А когда мы отошли подальше, я еще раз обернулась и поняла, что видела уже где-то этот дом вместе с торчащей из-под него пуповиной тропинки. Или когда-нибудь еще обязательно увижу.

Дома бабушка, утомленная дорогой, сразу прилегла на кровать, а меня посадила на крыльце перебирать гречку к обеду.

— Она же вся одинаковая! — возмутилась я.

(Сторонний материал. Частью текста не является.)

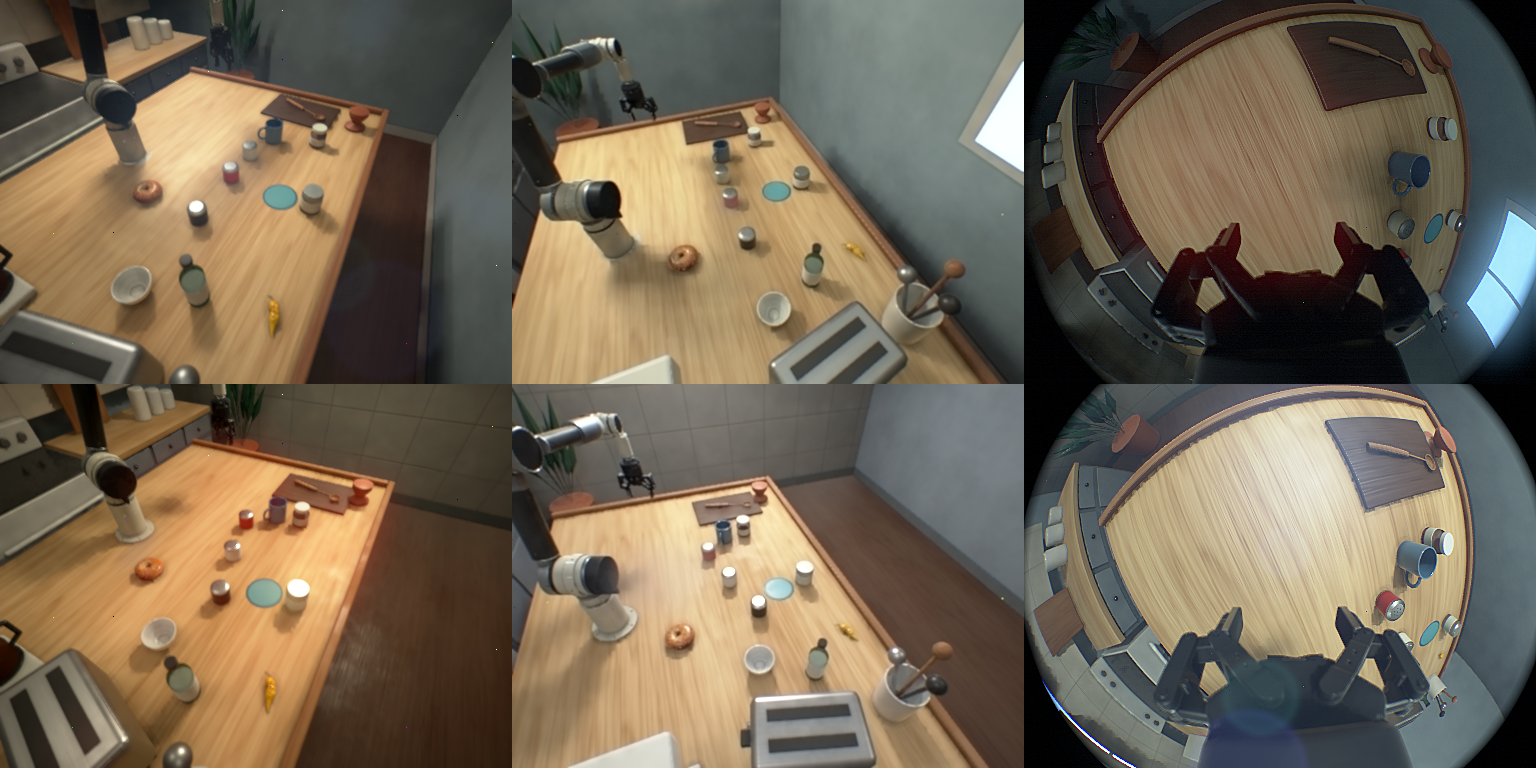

— Смотри внимательнее: в пакете всегда попадаются черные зерна. Их надо отделить от белых, а то будет горчить.

Чем дальше продвигалась работа, тем больше забракованных зерен оказывалось в миске для отходов. В конце концов даже между тщательно отобранными белыми крупинками мне начали мерещиться черные вкрапления, и сортировка пошла по новой, пока горстка спасенной гречки не стала совсем ничтожной.

Зато вот они, последних два зернышка. А больше уже и не наберу.

Родители приехали из города с подарком — чудной комбинацией из маечки и трусиков, осыпанных клубничным узором. В этой комбинации так хотелось быть загадочной! Обычные дачные игры сразу были отвергнуты, и я сначала задумчиво бродила между деревьев, а затем стояла в живописной позе, подняв глаза к небу и облокотившись о сосну. Подружки несколько раз звали меня, но я не хотела идти, а когда захотела, то поняла, что маечка намертво приклеилась к стволу смолой. Подружки торопили:

— Ну что же ты?

— Идите без меня, — сказала я, раскрывая пошире глаза, чтобы не пролить слезы.

— Идите, я просто очень люблю одиночество!

И еще: все лето непременно хотелось поймать бабочку без сачка, прямо за крылья. Для этого я могла часами сидеть в засаде, маскируясь некошеной травой. Некоторые бабочки, правда, с самого начала не оставляли мне никакой надежды, с такой скоростью перепархивая с цветка на цветок, что даже их величина и окрас оставались загадкой. Другие, напротив, дразнили своей медлительностью, будто в полусне волоча за собой усталые крылья, чтобы в решающий момент вдруг оттолкнуться от насиженного венчика, как от трамплина, и взвиться на недосягаемую глазом высоту.

Но нет, милые бабочки, вы не выведите меня из терпения! Я не оставлю свой пост. Уже никогда.